De salientar que esta questão toda coloca-se porque o Conselho de Ministros da UE (o verdadeiro braço legislativo – não eleito diretamente – da União) deveria ter encontrado uma solução para garantir a segurança dos menores no mundo digital, nomeadamente no combate à pedofilia e crimes conexos, que não passasse por formas de vigilância universal (ideia já por duas vezes rejeitada no PE) e até agora não o conseguiu, ou não quis, fazer.

Argumentar que é possível compatibilizar vigilância e privacidade no meio digital com soluções técnicas revela ou ingenuidade ou desconhecimento (ou reserva mental). Objetivamente, fazer deteção de abuso infantil (CSAM) salvaguardando a E2EE e mantendo o client-side scanning (CSS) como linha vermelha é um trilema tecnicamente impossível. Se o serviço é verdadeiramente cifrado, os servidores apenas veem ruído. Analisar mensagens sem quebrar a criptografia exige inspecionar o ficheiro no telemóvel do utilizador antes do envio — o que é, por definição, CSS. Ao excluir a E2EE da lei, o próprio Parlamento admite que não há meio-termo: ou há segurança matemática, ou há devassa local obrigatória.

Os defensores da ideia vendem o hash matching (em que sistemas automáticos comparam automaticamente dados adquiridos no transmissor da mensagem com uma base de dados conhecida de “malfeitores”) como uma ferramenta cirúrgica, mas ignoram – propositadamente? – os falsos positivos que destroem vidas. É famoso o caso de “Mark”, o pai em São Francisco banido de toda a sua vida digital pela Google após enviar ao seu pediatra uma foto legítima da inflamação genital do seu filho. E há muitos outros (mesmo não ligados a crianças… recentemente, artistas ficaram sem vida digital porque as obras que carregaram para a sua nuvem “privada” foi identificada como pirataria…)

Há também (à esquerda) quem critique este sistema apenas por delegar funções de polícia a corporações americanas opacas que só têm fito no lucro.

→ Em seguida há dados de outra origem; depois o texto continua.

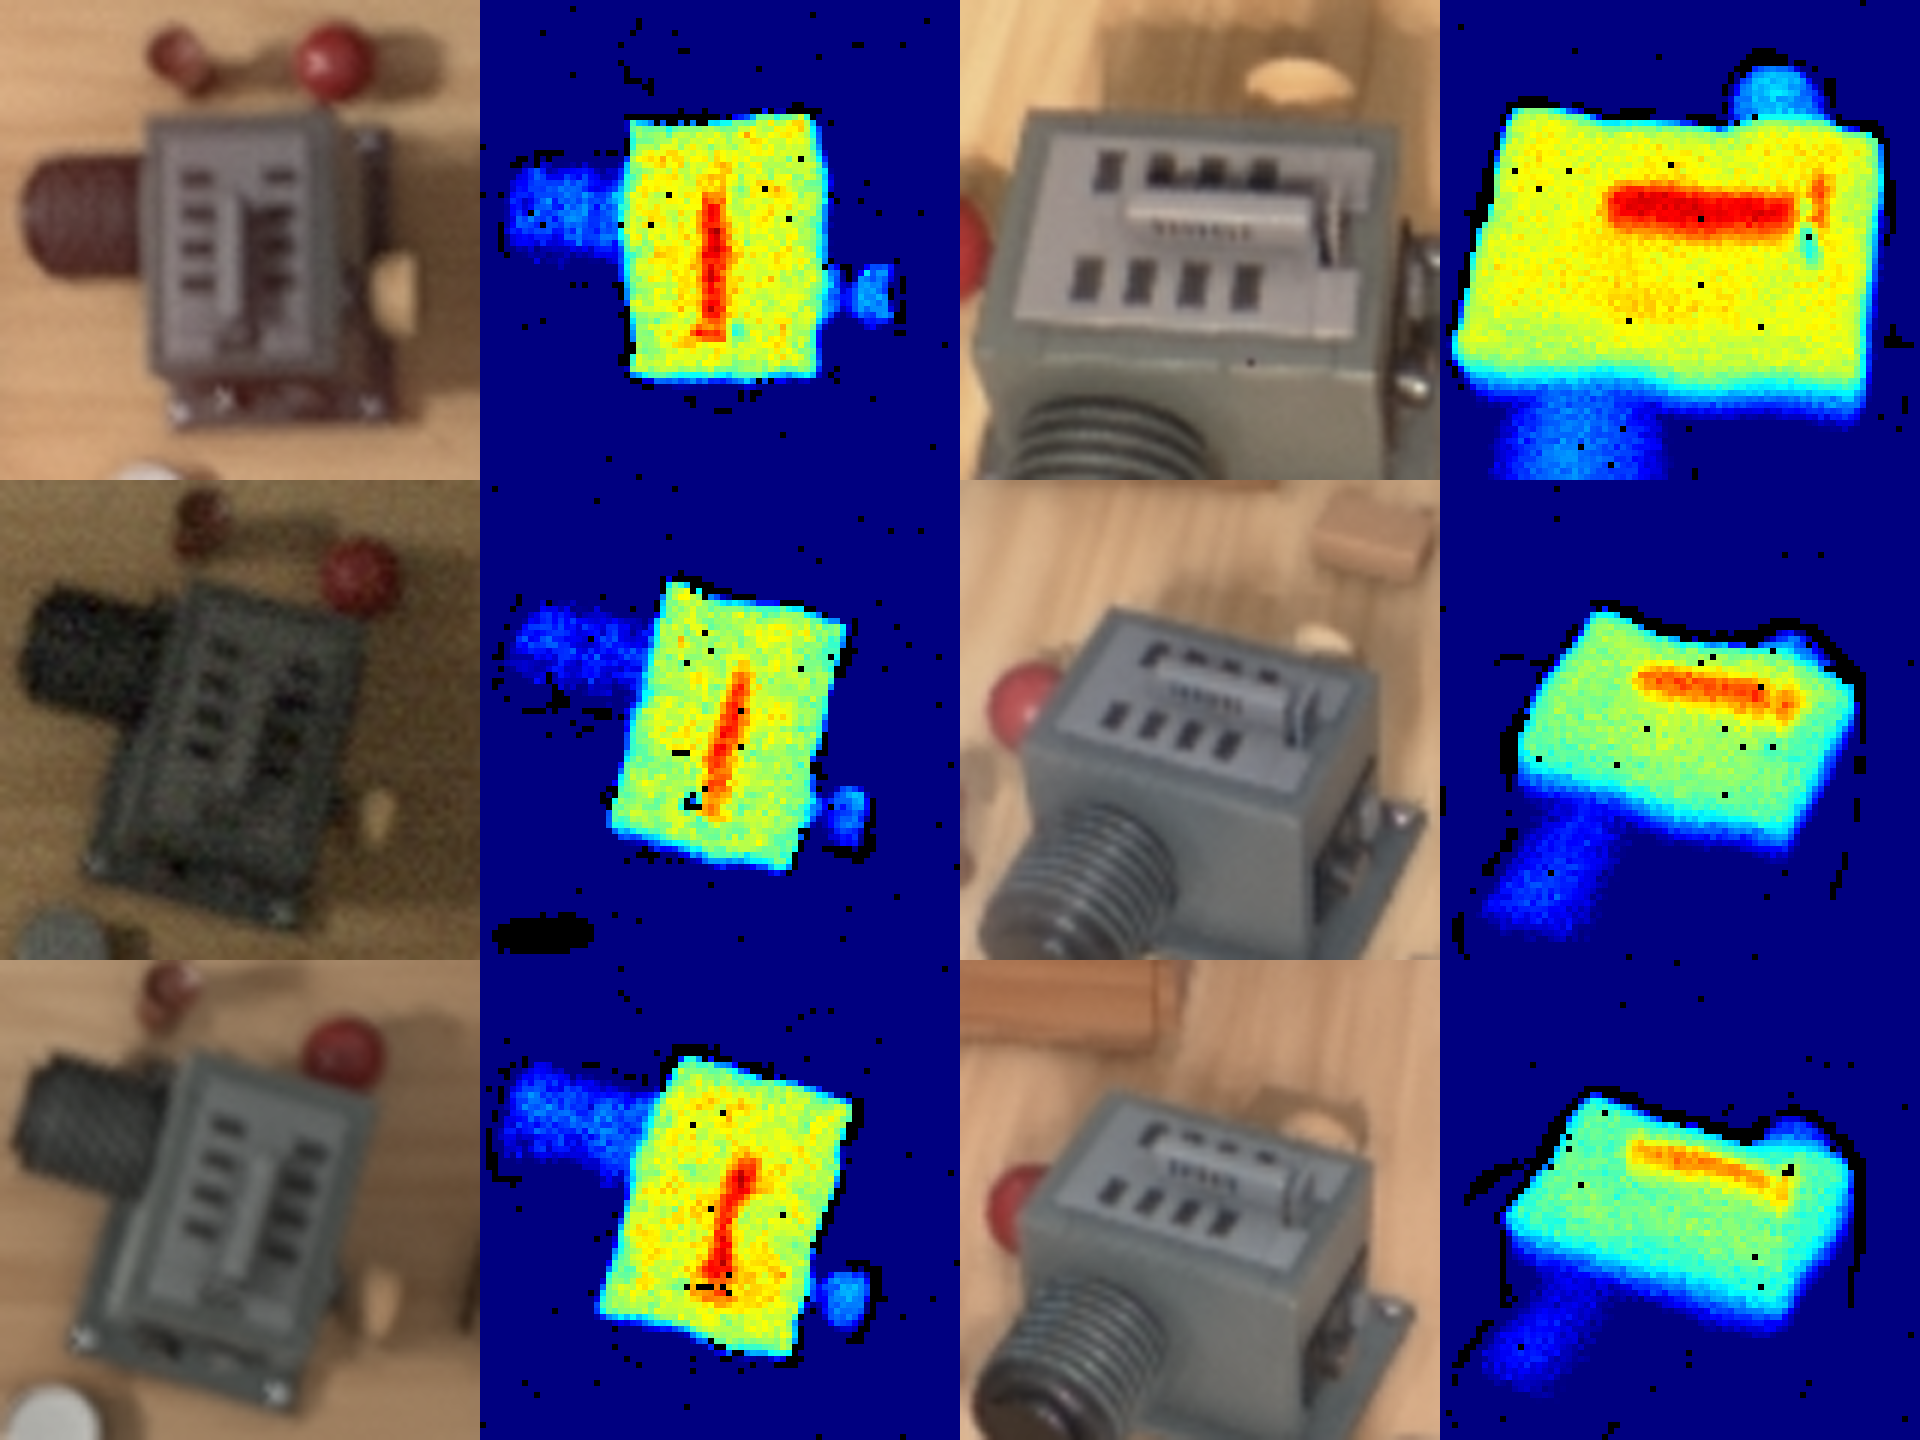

É uma miopia provavelmente ainda mais perigosa. No que toca ao fim da privacidade, quem é o operador é absolutamente irrelevante: como a História tragicamente demonstra, o Estado vigilante é o maior catalisador do totalitarismo que existe. Uma infraestrutura de vigilância estatal descamba, inevitavelmente, na asfixia da dissidência, na tirania e na morte.

A UE inverteu totalmente a pirâmide de Lincoln: em vez de um governo “do povo, pelo povo e para o povo”, temos o ditame descendente de uma burocracia paternalista que assume saber o que é melhor para os cidadãos. Os avisos de Margaret Thatcher no discurso de Bruges em 1988 revelam-se proféticos – o ‘politburo’ burocrático sem representatividade democrática está formado em todos os organismos da UE. Para já, a encriptação foi salva por uma emenda de recurso, mas enquanto a mentalidade de controlo imperar em Bruxelas, a nossa liberdade individual continuará por um fio.